Si la variabilité des mesures obtenues peut être liée au matériel génétique et donc au métabolisme des plantes, il est également possible que cette variabilité provienne de la teneur en eau des tissus testés. En effet, lors de la première expérience, nous avons travaillé sur du matériel frais. Pour pallier ce problème potentiel, nous avons, dans cette deuxième expérience, prélevé 50 mg de racines fraîches qui ont ensuite été lyophilisées. L’analyse a ensuite été réalisée en fonction du poids sec des tissus prélevés.

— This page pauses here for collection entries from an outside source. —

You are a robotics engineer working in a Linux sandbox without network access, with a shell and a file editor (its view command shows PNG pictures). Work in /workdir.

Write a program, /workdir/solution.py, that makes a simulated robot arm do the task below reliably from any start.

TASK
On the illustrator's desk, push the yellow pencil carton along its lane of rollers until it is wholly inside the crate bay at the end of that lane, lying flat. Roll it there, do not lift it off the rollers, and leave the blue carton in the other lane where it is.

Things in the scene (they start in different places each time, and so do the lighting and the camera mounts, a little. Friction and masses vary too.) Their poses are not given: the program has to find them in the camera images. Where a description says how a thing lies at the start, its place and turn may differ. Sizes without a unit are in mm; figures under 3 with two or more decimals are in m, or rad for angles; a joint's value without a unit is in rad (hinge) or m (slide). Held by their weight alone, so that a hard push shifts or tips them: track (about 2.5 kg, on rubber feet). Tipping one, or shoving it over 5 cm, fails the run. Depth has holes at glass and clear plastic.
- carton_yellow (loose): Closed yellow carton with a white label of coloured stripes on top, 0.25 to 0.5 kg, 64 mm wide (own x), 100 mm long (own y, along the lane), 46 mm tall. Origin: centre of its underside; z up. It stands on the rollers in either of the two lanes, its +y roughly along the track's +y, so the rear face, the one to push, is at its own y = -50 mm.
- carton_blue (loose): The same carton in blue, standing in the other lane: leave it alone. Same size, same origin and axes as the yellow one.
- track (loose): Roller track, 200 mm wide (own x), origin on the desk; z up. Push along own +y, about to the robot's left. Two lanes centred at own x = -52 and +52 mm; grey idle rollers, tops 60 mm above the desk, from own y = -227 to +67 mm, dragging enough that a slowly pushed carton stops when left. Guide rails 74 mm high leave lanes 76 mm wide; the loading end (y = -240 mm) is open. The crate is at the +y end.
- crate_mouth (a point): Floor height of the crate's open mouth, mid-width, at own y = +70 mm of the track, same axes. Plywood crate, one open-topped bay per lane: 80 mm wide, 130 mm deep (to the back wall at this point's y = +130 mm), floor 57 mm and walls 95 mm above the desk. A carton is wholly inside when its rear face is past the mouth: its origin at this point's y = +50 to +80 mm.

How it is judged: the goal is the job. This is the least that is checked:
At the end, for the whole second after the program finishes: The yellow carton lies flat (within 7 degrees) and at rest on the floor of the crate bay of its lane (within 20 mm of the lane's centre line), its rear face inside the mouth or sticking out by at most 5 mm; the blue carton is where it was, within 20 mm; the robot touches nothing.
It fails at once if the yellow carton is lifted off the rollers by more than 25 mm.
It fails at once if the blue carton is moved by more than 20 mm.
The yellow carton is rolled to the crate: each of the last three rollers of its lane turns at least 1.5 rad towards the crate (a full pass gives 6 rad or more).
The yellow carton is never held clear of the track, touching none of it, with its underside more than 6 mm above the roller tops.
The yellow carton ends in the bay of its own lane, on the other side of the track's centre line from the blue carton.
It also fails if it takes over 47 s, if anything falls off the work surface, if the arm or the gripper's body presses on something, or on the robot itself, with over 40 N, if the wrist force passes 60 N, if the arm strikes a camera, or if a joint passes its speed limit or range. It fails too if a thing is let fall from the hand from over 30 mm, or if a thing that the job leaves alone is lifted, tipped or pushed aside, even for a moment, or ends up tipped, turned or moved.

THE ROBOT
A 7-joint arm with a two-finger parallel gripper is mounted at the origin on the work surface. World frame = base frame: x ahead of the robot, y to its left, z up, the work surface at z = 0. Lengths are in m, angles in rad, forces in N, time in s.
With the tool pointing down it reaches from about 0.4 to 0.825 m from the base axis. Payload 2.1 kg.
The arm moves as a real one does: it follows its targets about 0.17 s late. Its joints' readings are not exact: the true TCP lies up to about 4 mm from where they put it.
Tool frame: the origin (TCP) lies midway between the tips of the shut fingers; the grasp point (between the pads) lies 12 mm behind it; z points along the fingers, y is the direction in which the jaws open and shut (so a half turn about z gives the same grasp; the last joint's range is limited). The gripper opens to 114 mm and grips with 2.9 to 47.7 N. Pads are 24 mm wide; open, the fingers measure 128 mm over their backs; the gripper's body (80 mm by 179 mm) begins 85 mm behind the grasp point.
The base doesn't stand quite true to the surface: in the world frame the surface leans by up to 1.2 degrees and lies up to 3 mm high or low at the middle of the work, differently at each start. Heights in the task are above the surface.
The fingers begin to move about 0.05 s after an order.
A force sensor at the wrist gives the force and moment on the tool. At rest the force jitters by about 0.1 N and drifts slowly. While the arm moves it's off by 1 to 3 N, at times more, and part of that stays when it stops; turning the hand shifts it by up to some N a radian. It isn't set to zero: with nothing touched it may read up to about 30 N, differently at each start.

Les analyses obtenues dans le cadre de cette seconde expérimentation ne sont pas présentés dans ce manuscrit de thèse. En effet malgré l’augmentation du nombre de prélèvements et malgré toutes les précautions prises, les résultats obtenus ont de nouveau montré une hétérogénéité trop importante les rendant inexploitables pour tenter de mettre en évidence une corrélation entre le niveau d’expression de certains gènes et la synthèse de furanocoumarines. Ces travaux devrons être réitérés par la suite sous réserve de prendre certaines nouvelles précautions. Il est envisageable de travailler sur un même génotype, mais il reste possible dans ce cas que l’hétérogénéité de conditions de culture génèrent des réponses métaboliques différentes, ou sur des cultures cellulaires qui devraient premettre de s’affranchir des conditions de culture. Il est également possible que les traitements choisis dans le cadre de l’étude présentée ici ne soient pas les mieux adaptés. Même si les UV semblent prometteurs, d’autres éliciteurs biotiques ou abiotiques pourraient permettre de mettre en évidence une accumulation plus significative des furanocoumarines.